Fue curioso el poco a poco encontrar humanos que compartían semejante viaje astral. Era a la vez una reflexión en los terrenos de la amistad, pues nunca nos topamos con un desconocido que entendiera de que hablábamos. Nos reuníamos en diferentes casas, y así íbamos afinando nuestra recién adquirida destreza. La visualización de átomos era dejaba atrás y nos enfocábamos en la energía. Tomaba tiempo y concentración, pero con la práctica se hacía fácil ver desaparecer toda referencia física, y nos deleitábamos en la pura vibración de aquellas ultramicroscópicos cuerdas que con su armonía definían la base de todo lo que es.

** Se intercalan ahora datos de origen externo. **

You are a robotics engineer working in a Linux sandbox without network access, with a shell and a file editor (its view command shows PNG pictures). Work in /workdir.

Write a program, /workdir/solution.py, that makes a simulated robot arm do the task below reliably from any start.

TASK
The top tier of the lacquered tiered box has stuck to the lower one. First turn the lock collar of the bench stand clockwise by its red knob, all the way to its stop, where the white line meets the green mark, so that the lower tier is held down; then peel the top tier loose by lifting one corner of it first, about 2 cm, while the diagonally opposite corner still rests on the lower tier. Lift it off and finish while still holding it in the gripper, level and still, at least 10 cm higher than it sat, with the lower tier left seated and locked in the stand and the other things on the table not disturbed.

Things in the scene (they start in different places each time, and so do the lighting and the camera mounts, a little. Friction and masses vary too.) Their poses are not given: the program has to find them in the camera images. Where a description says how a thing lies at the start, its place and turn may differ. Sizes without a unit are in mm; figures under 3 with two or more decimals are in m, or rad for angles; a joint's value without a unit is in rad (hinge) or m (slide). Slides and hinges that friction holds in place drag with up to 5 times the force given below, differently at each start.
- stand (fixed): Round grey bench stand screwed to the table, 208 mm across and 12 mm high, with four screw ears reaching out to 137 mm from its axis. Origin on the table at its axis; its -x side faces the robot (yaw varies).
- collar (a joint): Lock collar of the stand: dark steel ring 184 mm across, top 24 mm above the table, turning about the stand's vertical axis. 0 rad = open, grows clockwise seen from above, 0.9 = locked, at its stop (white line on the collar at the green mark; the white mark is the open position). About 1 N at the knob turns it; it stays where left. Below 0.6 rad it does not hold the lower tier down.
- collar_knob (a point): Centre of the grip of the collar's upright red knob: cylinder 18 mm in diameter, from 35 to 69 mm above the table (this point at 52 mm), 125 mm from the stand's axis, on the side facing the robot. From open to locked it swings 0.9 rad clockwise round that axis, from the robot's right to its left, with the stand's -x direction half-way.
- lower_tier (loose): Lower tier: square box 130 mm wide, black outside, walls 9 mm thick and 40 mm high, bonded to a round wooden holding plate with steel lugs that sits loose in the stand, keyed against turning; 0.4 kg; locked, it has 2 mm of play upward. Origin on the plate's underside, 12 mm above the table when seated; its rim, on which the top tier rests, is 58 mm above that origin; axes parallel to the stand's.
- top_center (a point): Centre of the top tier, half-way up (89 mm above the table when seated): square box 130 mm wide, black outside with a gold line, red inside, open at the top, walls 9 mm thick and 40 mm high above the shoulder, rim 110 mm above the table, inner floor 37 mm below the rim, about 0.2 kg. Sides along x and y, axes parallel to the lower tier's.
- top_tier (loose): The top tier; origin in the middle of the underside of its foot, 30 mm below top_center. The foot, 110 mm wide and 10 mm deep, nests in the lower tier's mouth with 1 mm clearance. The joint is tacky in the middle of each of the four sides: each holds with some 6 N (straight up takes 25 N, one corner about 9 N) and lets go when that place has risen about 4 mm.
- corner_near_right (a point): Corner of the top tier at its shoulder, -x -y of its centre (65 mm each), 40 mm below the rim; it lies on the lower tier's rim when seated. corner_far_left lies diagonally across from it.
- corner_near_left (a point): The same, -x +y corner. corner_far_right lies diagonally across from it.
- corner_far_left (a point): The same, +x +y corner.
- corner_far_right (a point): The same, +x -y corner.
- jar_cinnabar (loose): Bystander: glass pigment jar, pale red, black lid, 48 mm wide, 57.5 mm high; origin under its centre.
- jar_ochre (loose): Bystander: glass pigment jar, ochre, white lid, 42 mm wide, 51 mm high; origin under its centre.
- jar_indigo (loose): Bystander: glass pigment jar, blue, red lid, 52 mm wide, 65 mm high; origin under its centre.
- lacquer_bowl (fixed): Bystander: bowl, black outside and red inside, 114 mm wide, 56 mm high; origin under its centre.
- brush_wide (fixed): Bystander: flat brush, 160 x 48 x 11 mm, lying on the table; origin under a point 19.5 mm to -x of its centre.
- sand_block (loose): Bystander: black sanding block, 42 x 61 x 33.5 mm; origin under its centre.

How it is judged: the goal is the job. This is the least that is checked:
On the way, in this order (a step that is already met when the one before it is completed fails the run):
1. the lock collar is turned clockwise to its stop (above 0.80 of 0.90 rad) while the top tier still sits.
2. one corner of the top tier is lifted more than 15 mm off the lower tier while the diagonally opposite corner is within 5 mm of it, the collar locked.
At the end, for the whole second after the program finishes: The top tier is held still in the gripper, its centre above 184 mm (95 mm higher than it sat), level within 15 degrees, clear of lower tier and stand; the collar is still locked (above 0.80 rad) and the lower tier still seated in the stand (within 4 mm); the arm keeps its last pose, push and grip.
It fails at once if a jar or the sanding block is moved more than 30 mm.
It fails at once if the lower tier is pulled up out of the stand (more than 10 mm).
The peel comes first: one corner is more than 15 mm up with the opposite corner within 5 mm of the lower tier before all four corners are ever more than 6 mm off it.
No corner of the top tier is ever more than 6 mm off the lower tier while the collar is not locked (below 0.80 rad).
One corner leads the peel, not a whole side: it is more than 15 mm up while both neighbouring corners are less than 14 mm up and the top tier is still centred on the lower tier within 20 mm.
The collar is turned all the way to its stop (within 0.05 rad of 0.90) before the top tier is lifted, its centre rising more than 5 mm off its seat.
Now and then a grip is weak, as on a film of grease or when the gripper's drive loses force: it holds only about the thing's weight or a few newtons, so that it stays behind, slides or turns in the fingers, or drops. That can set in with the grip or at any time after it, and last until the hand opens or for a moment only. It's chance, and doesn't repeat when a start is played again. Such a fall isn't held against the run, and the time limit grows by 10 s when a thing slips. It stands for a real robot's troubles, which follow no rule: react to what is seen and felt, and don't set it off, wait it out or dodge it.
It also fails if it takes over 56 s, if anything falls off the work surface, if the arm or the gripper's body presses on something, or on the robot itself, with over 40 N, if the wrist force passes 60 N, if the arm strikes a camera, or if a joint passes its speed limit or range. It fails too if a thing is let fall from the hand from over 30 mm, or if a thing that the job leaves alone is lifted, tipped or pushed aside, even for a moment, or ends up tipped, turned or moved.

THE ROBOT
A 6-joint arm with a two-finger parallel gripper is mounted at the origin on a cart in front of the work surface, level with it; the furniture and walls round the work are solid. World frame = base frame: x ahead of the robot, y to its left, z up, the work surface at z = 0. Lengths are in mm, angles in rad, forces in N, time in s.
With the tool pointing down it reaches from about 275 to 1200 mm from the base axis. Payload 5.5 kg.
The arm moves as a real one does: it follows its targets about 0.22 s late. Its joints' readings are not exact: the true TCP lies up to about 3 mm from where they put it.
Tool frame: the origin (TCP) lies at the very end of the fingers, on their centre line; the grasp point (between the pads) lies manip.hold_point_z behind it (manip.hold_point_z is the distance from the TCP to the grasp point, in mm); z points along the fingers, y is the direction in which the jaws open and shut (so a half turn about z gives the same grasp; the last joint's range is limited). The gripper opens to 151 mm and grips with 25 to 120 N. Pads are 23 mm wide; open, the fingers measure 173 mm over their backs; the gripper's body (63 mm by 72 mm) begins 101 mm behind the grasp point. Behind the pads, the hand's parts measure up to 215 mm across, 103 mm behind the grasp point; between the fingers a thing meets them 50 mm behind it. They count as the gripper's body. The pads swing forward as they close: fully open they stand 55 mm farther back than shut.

Era la música de las esferas. Siendo evidente que lo que veíamos, ya había sido visto antes.

Pero eran muchos los mundos, y entre toda la maravilla que aprendíamos a diario, la más sorprendente fue entender que era nuestra mirada la que escogía, entre la infinitud de posibles notas, lo que sería la realidad del día.

Con el tiempo ya no teníamos que escondernos para lograr la concentración necesaria. Habíamos afinado tanto nuestro nuevo sentido, que se había convertido en nuestra forma permanente de ver las cosas. Pero tanta luz nos apartó de la muchedumbre. Éramos como invisibles. Entonces, y al mismo tiempo, se nos hizo claro lo que debíamos hacer.

Escogimos una playa bien concurrida en un fin de semana largo. Nos paramos a pocos pasos de donde rompían las olas y en un santiamén, ante los atónitos ojos de la inesperada audiencia, fluimos en corriente polvorosa hasta fundirnos con la arena del lugar. Muy pocos de los que presenciaron nuestra transformación se atrevieron a mirarse entre sí. Todos prefirieron asumir ignorancia y, aunque desconcertados por lo visto, pretendieron no haber visto nada. No nos preocupó el dejar atrás un mundo casi ciego, sabíamos que nuestros anfitriones celestes ya nos preparaban el escenario para que un nuevo grupo de futuros amigos, en cualquier parte del planeta, vieran más allá de lo que casi todos están dispuestos a ver.